Lloyd had taken the rabbit away, dug a deep hole, and buried it, still in its cage. His father had never asked him about the rabbit, might even have forgotten that his boy had a rabbit-Lloyd was not terribly bright, but he was a mental giant when stacked up against his daddy-but Lloyd had never forgotten. Always plagued by vivid dreams, the death of the rabbit had occasioned a series of terrible nightmares. And now the vision of the rabbit returned as he sat on his bunk with his knees drawn up to his chest, telling himself that someone would come, someone would surely come and let him go free. He didn't have this Captain Trips flu; he was just hungry. Like his rabbit had been hungry. Just like that.
Sometime after midnight he had fallen asleep, and this morning he had begun to work on the leg of his bunk. And now, looking at his bloody fingers, he thought with fresh horror about the paws of that long-ago rabbit, to whom he had meant no harm.
---
"Huh!" Lloyd grunted, and swung the leg. It squashed the rat against Trask's leg, and Trask fell off his bunk with a stiff thump. The rat lay on its side, dazed, aspirating weakly. There were beads of blood in its whiskers. Its rear legs were moving, as if its ratty little brain was telling it to run somewhere but along the spinal cord the signals were getting all scrambled up. Lloyd hit it again and killed it.
"There you are, you cheap fuck," Lloyd said.

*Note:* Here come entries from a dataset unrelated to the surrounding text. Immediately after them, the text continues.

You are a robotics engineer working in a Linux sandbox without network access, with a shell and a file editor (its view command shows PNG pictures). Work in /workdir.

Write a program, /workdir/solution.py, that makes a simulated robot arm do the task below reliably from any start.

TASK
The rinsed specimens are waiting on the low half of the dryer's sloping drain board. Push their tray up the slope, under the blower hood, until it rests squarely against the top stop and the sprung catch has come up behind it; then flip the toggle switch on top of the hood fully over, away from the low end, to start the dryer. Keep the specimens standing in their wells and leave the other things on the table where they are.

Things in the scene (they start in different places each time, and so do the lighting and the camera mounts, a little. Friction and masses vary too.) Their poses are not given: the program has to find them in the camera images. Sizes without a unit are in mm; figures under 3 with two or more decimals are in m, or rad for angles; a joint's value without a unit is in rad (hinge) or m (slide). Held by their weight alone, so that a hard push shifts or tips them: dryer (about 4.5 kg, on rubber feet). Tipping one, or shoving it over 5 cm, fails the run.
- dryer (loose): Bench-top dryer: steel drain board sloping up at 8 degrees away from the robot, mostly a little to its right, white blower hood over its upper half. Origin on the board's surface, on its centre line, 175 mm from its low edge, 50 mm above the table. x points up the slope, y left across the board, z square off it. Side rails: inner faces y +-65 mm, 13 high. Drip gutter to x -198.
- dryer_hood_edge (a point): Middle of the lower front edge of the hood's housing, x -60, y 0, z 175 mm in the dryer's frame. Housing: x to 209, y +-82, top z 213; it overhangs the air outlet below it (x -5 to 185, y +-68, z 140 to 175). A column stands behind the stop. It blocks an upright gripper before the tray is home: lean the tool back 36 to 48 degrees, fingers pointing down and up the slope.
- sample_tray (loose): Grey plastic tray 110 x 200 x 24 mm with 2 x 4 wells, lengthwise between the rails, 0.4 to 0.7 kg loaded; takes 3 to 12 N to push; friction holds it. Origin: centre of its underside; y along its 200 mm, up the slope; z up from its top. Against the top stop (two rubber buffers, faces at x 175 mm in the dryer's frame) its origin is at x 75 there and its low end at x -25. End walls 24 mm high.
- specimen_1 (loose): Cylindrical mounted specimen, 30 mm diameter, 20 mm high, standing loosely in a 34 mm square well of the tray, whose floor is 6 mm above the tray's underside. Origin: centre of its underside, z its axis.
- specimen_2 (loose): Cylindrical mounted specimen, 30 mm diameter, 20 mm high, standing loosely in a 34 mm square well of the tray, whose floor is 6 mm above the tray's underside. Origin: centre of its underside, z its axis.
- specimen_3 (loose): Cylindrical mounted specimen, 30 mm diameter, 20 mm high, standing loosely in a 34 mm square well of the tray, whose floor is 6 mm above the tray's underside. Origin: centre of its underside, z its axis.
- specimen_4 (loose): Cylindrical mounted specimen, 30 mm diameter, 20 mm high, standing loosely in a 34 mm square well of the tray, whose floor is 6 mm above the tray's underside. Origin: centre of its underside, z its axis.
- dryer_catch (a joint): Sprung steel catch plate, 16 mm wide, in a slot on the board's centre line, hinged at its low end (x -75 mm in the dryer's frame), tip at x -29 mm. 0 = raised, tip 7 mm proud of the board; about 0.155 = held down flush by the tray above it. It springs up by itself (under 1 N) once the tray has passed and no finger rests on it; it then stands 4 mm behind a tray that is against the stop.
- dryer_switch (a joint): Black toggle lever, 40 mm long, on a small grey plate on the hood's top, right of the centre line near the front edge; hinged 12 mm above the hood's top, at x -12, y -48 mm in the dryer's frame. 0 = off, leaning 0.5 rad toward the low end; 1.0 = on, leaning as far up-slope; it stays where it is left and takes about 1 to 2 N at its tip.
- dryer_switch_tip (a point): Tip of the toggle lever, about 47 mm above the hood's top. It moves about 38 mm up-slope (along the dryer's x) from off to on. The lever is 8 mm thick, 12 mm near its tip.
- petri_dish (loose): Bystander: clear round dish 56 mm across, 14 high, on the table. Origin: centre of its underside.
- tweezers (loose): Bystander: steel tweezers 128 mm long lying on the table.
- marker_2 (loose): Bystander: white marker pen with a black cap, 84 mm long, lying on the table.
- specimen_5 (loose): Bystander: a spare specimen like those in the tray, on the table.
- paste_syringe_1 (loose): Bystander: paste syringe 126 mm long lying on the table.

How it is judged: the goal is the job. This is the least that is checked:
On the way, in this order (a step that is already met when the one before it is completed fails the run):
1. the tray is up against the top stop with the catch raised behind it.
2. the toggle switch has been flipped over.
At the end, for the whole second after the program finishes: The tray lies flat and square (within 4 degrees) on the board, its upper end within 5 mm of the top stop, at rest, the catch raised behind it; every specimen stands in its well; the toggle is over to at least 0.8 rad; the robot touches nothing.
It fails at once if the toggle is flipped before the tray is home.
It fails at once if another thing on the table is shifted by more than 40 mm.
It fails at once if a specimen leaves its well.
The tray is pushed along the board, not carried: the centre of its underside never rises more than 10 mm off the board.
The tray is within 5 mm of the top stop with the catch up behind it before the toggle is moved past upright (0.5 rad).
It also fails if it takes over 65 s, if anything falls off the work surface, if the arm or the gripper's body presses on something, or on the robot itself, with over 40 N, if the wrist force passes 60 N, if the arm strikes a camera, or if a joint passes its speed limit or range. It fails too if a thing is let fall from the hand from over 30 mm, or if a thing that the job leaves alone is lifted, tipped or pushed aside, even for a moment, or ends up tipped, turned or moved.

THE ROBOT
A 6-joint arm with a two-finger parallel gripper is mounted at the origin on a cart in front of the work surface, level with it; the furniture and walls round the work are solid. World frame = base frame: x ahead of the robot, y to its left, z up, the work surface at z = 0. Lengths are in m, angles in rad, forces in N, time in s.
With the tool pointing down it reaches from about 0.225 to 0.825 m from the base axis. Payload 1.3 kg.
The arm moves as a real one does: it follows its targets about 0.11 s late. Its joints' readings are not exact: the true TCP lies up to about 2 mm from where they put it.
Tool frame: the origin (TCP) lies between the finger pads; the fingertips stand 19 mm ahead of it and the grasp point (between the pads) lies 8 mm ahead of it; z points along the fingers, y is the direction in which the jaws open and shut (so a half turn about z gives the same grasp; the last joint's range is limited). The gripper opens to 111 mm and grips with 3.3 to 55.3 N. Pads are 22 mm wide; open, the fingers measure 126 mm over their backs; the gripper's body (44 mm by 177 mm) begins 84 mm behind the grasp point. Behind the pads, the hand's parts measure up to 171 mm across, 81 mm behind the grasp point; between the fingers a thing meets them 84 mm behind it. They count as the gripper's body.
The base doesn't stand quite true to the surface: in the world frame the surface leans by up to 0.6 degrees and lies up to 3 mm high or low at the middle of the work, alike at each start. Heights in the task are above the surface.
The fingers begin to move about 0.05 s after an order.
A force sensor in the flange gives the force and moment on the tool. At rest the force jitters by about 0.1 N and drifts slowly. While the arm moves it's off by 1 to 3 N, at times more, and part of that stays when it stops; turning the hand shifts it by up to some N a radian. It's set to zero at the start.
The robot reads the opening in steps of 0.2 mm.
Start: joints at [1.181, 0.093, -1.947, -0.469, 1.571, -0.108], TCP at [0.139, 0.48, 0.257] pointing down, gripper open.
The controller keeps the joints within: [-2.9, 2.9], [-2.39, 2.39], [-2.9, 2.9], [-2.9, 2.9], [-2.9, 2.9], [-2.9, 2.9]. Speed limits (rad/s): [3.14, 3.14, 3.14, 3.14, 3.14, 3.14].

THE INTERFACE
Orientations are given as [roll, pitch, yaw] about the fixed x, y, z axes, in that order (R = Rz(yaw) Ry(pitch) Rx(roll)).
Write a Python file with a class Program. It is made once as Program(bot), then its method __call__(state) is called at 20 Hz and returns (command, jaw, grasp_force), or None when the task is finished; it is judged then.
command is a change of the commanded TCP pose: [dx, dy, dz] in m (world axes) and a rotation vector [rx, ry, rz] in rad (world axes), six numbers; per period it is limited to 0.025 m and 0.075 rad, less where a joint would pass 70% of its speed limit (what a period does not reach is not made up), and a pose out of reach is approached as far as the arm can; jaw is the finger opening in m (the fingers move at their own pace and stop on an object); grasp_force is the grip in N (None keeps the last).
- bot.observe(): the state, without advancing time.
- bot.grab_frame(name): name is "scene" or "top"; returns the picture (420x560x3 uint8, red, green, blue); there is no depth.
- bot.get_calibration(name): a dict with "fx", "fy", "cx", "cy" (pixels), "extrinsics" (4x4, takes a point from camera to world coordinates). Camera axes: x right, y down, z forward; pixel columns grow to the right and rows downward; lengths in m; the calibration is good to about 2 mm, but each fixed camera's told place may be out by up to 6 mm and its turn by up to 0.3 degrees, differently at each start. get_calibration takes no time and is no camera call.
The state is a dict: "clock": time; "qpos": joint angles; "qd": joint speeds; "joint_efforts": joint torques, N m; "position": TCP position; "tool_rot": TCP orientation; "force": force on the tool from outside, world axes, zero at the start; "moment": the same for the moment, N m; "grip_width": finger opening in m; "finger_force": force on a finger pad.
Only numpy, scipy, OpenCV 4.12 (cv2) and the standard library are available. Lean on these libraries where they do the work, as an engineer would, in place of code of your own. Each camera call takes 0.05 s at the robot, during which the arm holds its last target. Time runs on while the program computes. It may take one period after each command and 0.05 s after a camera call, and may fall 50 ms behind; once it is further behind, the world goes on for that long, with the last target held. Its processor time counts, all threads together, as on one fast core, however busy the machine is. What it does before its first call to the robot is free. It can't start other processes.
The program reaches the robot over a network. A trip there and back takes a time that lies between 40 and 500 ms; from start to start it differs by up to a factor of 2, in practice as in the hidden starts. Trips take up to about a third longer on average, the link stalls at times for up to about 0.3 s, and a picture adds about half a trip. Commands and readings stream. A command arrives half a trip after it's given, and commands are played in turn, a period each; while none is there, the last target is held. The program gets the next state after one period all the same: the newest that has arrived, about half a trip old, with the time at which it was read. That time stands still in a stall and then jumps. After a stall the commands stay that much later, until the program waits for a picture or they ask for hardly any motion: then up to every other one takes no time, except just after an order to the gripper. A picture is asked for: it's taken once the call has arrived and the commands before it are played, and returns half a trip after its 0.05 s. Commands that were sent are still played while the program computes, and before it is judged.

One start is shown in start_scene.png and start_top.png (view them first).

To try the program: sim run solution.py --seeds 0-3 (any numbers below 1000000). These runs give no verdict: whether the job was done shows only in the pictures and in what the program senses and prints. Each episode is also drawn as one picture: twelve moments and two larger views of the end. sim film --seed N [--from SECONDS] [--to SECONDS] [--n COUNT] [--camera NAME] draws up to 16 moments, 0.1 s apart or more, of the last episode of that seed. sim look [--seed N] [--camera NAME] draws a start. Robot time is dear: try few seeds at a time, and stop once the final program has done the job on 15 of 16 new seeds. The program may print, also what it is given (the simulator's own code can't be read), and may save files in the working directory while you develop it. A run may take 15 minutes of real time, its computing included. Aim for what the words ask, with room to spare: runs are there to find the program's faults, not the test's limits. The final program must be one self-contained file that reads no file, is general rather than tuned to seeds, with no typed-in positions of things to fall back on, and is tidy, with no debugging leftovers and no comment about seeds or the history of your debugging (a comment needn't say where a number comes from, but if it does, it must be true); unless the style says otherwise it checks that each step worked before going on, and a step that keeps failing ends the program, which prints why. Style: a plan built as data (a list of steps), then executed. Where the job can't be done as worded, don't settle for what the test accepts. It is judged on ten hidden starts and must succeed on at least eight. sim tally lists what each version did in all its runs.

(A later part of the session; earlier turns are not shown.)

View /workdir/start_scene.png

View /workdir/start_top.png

He put the cotleg down and wandered back to his bunk. He was hot and scared and felt like crying. He looked back over his shoulder and cried: "How do you like rat hell, you scuzzy little cocksucker?"
"Mother!" the voice cried happily in answer. "Moootherrr!"
"Shut up!" Lloyd screamed. `I ain't your mother! Your mother's in charge of blowjobs at a whorehouse in Asshole, Indiana!"
"Mother?" the voice said, now full of weak doubt. Then it fell silent.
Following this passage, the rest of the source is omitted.